Les chiliens rejettent le projet de nouvelle Constitution

Attendons pour voir…

Nabil EL BOUSAADI

Bien qu’il visait à réduire les inégalités sociales et prévoyait une meilleure reconnaissance des peuples amérindiens et la préservation des droits de tous les chiliens en matière de santé, d’éducation et de retraite, notamment, tout en mettant l’accent sur l’environnement et sur la protection de l’avortement autorisé depuis 2017 dans quelques cas précis, le projet de nouvelle constitution destiné à remplacer la Constitution, en vigueur, héritée de l’ère Pinochet et constituant un frein à toute réforme sociale de fond, a été rejeté, ce dimanche 4 septembre 2022, par 62% des électeurs.

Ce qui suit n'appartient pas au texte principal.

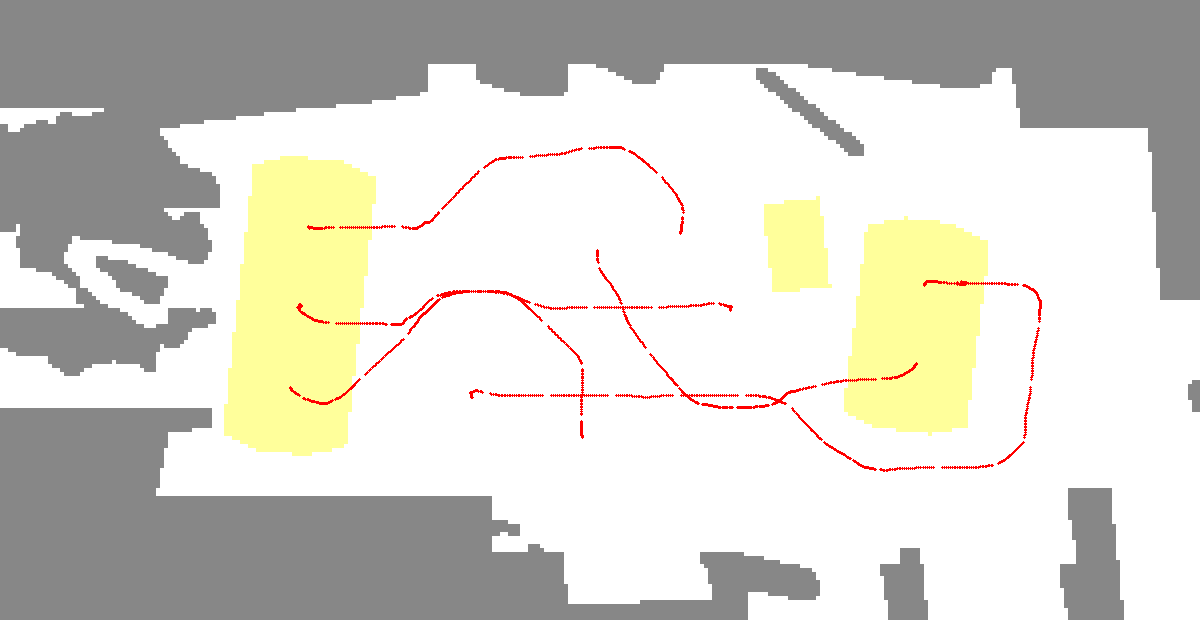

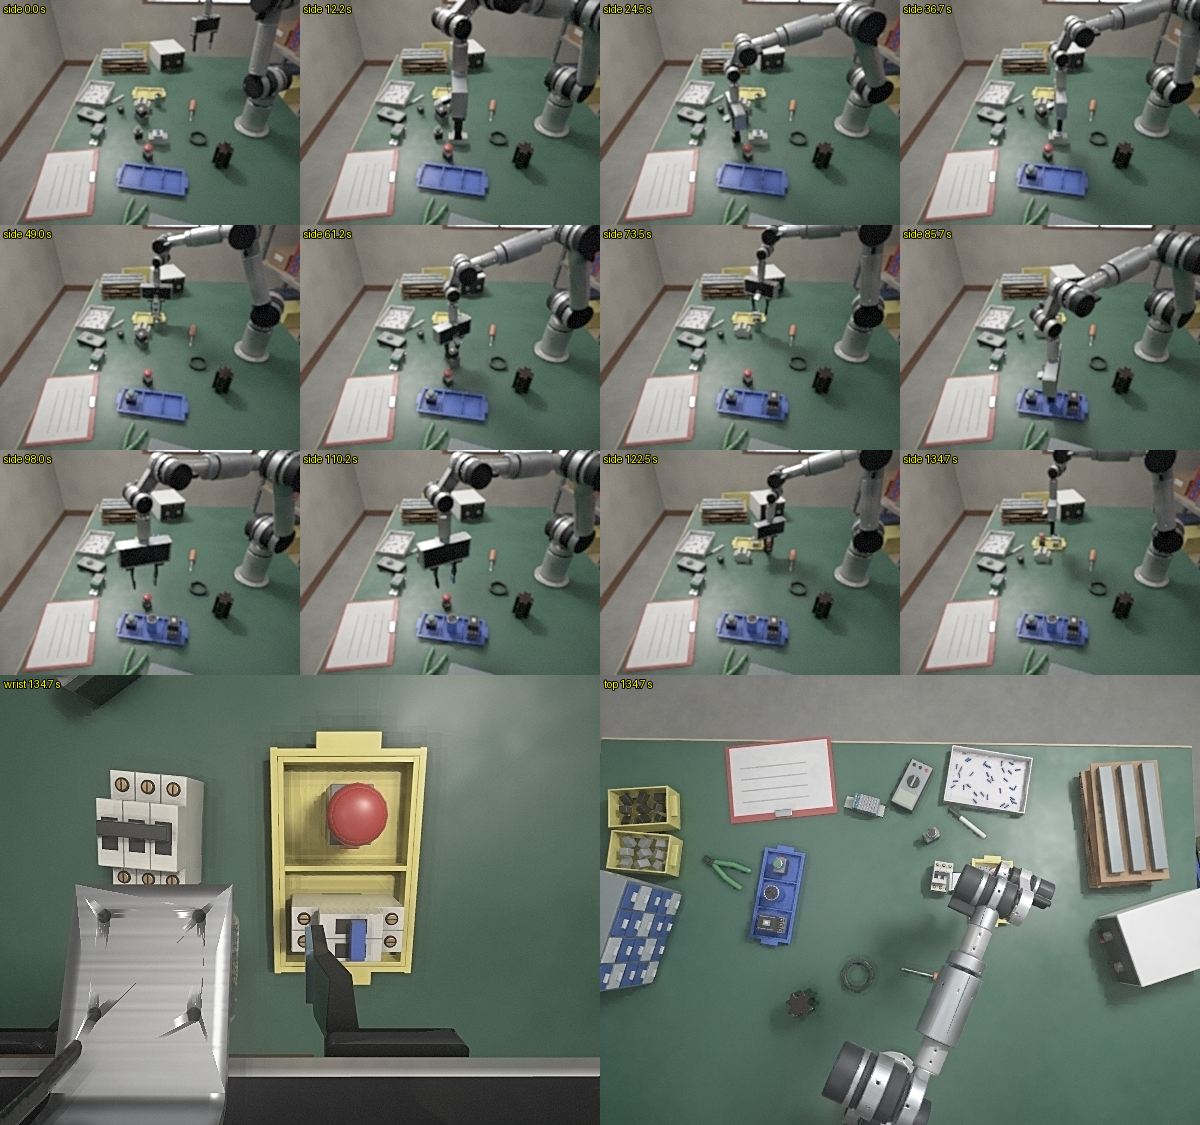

Ainsi, après le référendum d’Octobre 2020 à l’issue duquel 79% des électeurs chiliens avaient appelé à la rédaction d’une nouvelle Constitution, le fruit d’une année de travail des 154 membres de l’Assemblée constituante qui avait été élue en mai 2021 à l’effet de rédiger le projet d’un nouveau texte Constitutionnel garantissant aux chiliens le droit à l’éducation, à la santé publique, à une retraite, à un logement décent, autorisant l’avortement en cas de viol ou de danger pour la vie de la mère ou de l’enfant et attribuant, de nouveaux droits aux peuples autochtones,  semble donc avoir bousculé le conservatisme d’une grande partie de la société.

Aussi, pour célébrer la victoire du « Non », c’est par centaines que les chiliens ont défilé, ce dimanche, dans les rues des principales villes du pays en brandissant des drapeaux et en entonnant l’hymne national du Chili ; ce qui, pour « Clarín », le grand média argentin, est un « message très clair » destiné au président Gabriel Boric qui « devra prendre des mesures urgentes et fortes pour montrer qu’il a toujours la force nécessaire pour diriger le Chili et le conduire sur le chemin du changement réclamé par une grande partie de la société ».

L’édition américaine du quotidien « El Pais » est d’un autre avis car, en considérant que ce résultat sanctionne également la gestion du gouvernement actuel, elle estime que le président Gabriel Boric est forcé de faire « le grand écart » en forgeant « des accords non seulement avec l’opposition, mais aussi avec l’aile modérée de sa propre coalition ». Tel est, pour le quotidien espagnol, « le prix à payer pour essayer de piloter un nouveau et large processus Constituant au Parlement ».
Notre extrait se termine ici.